Not Being Myself

I have been thinking about things to blog about for the past few days (since my last entry) and I have been dismissing most of the things I wanted to blog about because I was afraid of the nature of the content and the public nature of this blog. If I have to self-censor in order to feel comfortable writing blog entries, am I really being myself?
I have wanted to write about my more personal interests which few know about, but find myself stopping merely because I don’t know how everyone will react or the exact scope of my blog audience. Where does that line exist between being able to be myself and being overly critical because of some possible future effect of this blog on my professional image?

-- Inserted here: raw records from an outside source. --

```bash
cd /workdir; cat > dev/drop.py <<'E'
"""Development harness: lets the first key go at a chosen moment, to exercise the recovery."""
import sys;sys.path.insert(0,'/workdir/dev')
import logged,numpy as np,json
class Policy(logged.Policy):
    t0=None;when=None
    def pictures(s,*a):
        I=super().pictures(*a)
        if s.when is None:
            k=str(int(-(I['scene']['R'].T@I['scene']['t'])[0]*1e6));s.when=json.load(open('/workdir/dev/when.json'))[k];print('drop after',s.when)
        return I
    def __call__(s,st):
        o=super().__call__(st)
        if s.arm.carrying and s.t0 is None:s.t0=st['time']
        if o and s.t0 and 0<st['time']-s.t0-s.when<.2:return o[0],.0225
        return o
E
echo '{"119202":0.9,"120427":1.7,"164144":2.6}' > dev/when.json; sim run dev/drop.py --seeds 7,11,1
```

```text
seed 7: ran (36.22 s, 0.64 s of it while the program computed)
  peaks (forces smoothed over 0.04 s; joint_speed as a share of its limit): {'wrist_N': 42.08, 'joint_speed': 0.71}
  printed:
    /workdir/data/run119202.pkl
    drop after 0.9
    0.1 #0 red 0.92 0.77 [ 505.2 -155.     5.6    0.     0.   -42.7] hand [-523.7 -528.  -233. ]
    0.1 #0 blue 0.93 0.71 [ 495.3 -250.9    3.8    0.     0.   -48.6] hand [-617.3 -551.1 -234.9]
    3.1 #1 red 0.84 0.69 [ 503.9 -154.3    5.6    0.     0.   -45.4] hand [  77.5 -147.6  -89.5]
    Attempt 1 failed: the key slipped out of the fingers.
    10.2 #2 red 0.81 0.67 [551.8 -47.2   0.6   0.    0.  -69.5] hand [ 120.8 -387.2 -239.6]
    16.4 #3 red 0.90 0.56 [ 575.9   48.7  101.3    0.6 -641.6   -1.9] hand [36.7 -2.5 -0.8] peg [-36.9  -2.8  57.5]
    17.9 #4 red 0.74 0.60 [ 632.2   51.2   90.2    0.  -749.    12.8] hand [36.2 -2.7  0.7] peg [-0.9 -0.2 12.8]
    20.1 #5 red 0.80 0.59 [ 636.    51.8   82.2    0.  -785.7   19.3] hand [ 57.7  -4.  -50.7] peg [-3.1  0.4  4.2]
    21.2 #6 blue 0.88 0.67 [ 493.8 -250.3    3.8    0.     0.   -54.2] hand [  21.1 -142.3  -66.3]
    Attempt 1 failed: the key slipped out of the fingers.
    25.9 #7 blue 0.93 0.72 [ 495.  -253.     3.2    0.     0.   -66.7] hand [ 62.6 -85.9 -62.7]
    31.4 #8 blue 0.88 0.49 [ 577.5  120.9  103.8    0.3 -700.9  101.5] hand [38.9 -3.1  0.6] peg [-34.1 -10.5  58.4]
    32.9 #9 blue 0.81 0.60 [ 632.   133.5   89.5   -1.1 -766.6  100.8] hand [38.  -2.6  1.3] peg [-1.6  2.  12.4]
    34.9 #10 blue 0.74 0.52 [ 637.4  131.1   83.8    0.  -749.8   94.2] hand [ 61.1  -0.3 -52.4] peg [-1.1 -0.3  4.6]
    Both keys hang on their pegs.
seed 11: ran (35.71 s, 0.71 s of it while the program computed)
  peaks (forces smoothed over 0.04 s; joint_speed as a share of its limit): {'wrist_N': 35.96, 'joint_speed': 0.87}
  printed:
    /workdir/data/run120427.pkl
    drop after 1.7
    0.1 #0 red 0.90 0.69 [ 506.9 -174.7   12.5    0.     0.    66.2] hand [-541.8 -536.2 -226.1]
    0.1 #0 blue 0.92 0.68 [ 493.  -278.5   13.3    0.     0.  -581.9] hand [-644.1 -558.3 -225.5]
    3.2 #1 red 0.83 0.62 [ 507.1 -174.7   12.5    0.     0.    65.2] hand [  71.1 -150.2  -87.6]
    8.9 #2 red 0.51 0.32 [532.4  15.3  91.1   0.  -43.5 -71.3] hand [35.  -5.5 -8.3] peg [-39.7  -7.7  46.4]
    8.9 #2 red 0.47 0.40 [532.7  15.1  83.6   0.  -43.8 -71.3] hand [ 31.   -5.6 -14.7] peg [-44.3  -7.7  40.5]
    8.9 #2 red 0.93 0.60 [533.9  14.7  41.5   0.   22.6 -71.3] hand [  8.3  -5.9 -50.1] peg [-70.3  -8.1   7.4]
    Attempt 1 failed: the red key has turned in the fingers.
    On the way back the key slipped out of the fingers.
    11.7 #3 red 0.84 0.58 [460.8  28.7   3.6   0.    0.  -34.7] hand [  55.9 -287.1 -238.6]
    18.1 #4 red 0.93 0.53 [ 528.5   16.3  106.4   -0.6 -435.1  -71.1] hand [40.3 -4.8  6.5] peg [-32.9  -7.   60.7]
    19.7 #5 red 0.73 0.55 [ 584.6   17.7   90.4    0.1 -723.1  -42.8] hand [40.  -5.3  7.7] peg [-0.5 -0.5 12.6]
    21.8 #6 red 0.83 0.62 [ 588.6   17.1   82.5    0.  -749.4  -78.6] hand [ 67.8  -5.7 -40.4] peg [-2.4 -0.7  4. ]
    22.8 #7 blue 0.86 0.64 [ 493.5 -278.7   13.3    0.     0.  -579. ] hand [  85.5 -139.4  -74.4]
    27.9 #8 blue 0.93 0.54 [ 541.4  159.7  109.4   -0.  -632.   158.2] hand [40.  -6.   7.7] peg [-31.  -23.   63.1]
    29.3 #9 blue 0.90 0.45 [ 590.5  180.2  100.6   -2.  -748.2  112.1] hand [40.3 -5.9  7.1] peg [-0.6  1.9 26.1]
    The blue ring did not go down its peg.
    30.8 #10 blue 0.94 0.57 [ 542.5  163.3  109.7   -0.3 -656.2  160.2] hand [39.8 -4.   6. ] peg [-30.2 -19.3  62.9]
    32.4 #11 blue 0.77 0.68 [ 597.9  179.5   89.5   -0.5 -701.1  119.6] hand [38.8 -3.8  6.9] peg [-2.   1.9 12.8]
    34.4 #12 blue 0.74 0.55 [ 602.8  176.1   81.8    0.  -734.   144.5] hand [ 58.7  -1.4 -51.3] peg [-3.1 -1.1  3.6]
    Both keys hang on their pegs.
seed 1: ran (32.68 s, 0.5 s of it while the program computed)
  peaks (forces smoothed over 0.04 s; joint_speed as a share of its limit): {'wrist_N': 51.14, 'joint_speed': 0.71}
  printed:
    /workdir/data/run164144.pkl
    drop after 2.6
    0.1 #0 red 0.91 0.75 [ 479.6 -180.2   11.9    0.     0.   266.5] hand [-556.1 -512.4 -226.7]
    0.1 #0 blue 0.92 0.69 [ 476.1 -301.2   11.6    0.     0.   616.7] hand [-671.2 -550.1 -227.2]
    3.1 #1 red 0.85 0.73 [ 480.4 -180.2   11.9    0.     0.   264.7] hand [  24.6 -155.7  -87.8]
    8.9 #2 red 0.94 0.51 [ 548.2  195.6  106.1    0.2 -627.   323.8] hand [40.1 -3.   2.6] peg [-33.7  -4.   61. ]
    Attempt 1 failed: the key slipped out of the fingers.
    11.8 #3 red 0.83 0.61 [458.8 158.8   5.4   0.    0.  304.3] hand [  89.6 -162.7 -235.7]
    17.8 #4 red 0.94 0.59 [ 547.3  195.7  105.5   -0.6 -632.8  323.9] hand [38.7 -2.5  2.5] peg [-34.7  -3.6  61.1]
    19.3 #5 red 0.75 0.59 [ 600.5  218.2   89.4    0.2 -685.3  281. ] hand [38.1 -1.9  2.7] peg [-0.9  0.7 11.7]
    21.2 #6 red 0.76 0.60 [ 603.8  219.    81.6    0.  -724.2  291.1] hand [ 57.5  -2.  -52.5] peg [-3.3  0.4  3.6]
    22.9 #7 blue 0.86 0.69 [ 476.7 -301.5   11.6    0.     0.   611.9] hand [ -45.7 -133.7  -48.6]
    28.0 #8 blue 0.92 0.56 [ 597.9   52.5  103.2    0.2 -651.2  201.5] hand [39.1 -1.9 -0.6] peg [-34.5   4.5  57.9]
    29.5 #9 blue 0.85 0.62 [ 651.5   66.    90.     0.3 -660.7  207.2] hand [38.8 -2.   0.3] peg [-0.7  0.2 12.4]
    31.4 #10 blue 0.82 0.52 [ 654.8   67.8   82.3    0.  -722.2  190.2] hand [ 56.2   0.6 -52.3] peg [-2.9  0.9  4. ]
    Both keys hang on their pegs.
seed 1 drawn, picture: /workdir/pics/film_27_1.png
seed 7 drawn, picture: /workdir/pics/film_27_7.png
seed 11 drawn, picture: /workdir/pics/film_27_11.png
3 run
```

Truthfully, I so no correlation to it, but I am always woried about how I am percieved.
In addition to the blog issues, there have been relationship issues lately where my silence about things have led to bigger problems. Shouldn’t I be able to be myself around my best friend, the one who I feel knows me better than anyone? I worry so much about pissing him off or him being upset with me. The other night he just wanted me to leave him alone for a while, but somehow because I felt that I had caused some great relationship-ending transgression, I couldn’t give him that little amount of time he wanted. In that situation there were tons of things on my mind I wanted to talk to him about and express to him, but I was being reserved because of an uncertainty in how he would react. It was mentioned that this doens’t show a lot of trust, and I have to agree, if he and I are to trust each other as much as I think that we do, I have to not worry about his reactions, and just be myself around him. Thats easier said than done (several times over).

One thought on “Not Being Myself

  1. Well Curt, sorry to hear about that. I think that the blog–because it is public–should contain nothing you would regret telling an acquantance.
    Whether you ever feel comfortable enough with yourself to tell an acquantance without feeling awkward–that’s up to you.
    Hope things work out for the best, buddy. Talk to you soon.